Aussi, quand la route était devenue facile, la mère avait voulu faire marcher ses enfants ; le vieux soldat avait déclaré qu’il ne pourrait demeurer plus longtemps assis sans souffrir de ses blessures, et tous deux descendus, le cocher s’était mis à encourager Noiraud de la voix.

« Ferme, mon vieux trompette ! disait-il ; encore cette corvée pour Georgette ; demain, nous nous reposerons. »

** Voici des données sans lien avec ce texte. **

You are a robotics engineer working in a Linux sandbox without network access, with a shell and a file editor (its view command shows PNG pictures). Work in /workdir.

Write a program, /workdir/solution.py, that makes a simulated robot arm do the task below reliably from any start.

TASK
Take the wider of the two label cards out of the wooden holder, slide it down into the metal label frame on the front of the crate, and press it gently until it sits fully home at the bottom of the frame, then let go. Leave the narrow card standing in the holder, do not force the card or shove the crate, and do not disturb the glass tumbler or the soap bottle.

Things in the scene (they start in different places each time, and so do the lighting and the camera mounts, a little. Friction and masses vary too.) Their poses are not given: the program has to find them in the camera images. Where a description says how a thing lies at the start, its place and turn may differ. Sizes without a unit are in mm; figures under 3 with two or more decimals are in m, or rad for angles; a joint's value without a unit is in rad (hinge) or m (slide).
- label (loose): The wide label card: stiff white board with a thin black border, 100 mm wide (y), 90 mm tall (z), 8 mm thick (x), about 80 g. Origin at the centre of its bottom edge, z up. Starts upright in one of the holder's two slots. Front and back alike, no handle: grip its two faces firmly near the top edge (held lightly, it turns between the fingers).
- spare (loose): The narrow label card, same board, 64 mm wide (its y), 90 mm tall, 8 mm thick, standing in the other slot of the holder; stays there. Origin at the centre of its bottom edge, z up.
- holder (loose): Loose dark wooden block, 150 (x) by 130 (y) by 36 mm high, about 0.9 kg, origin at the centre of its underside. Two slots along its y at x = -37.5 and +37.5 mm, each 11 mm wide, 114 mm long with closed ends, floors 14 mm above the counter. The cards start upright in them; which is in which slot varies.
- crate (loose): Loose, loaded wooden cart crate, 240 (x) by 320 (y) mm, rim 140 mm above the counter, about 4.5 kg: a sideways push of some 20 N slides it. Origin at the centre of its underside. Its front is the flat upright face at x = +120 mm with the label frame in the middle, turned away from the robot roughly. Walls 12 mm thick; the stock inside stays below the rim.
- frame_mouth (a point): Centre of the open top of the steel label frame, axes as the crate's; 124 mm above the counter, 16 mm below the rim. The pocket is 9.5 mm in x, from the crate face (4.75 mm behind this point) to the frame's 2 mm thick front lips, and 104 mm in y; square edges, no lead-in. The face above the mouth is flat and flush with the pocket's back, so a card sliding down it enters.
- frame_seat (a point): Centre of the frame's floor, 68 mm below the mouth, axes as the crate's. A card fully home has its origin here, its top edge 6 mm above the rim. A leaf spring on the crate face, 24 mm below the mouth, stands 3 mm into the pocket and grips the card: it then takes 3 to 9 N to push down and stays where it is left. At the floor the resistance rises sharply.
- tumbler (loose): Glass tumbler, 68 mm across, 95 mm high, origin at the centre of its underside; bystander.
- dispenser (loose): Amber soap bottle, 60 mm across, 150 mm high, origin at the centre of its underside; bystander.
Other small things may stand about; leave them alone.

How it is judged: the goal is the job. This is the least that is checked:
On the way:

Puis, se tournant vers Marthe et Maurice :

« C’est la fille de la maison, Georgette, avait-il ajouté en souriant ; elle épouse le fils du voisin samedi, et sa mère et moi nous lui avons préparé une surprise ; lit, secrétaire et commode de noyer, avec la garniture de cheminée ! Elle ne se mariera qu’une fois, cette enfant ; je veux qu’elle ait la joie complète. Joli nid et bel oiseau. L’oiseau est trouvé ; mais pour le nid il manque encore cent sous, et Noiraud ne peut se reposer que quand je les aurai… Pas vrai, vieux, que tu me les gagneras demain !

— Il vous les a gagnés, s’était écrié Maurice en lui tendant l’argent ; vous pouvez hâter d’un jour la joie de Georgette et le repos de Noiraud ; allez, brave cœur, et que Dieu bénisse vos amoureux. »

Il avait alors sauté, enlevant Marthe dans ses bras, et la voiture allégée s’était perdue dans l’ombre !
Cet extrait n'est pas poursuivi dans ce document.